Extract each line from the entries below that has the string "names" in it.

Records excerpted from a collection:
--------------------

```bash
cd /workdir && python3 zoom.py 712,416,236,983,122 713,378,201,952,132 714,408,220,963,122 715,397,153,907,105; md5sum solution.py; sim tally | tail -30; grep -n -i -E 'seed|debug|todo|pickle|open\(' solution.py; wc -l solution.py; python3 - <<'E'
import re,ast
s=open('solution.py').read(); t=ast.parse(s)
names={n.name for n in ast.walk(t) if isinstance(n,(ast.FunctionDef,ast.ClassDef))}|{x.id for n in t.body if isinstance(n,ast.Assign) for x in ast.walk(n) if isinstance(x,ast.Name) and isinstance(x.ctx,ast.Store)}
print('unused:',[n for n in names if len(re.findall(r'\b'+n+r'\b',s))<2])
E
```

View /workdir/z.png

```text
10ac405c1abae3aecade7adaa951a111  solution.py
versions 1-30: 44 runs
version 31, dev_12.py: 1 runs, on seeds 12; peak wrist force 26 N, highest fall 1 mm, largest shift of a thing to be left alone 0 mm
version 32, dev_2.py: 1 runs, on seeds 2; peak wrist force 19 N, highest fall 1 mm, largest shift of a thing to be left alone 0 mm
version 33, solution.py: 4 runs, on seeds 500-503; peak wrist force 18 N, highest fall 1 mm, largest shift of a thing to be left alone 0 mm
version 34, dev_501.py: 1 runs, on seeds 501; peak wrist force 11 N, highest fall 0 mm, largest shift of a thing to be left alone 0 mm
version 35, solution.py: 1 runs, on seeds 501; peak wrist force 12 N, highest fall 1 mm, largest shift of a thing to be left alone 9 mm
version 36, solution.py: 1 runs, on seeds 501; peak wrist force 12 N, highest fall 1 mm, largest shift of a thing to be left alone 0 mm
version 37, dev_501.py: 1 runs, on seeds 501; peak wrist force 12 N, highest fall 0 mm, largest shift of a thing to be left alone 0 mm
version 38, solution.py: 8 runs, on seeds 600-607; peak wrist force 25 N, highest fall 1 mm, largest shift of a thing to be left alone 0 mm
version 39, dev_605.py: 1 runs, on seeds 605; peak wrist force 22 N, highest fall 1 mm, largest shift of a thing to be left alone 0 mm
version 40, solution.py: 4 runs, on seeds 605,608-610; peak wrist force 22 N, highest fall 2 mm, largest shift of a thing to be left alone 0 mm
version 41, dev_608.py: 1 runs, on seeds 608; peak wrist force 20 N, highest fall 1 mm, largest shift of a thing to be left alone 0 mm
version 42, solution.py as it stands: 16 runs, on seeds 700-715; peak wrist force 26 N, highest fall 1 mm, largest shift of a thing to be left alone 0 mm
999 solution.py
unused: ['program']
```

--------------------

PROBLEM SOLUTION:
names={n.name for n in ast.walk(t) if isinstance(n,(ast.FunctionDef,ast.ClassDef))}|{x.id for n in t.body if isinstance(n,ast.Assign) for x in ast.walk(n) if isinstance(x,ast.Name) and isinstance(x.ctx,ast.Store)}
print('unused:',[n for n in names if len(re.findall(r'\b'+n+r'\b',s))<2])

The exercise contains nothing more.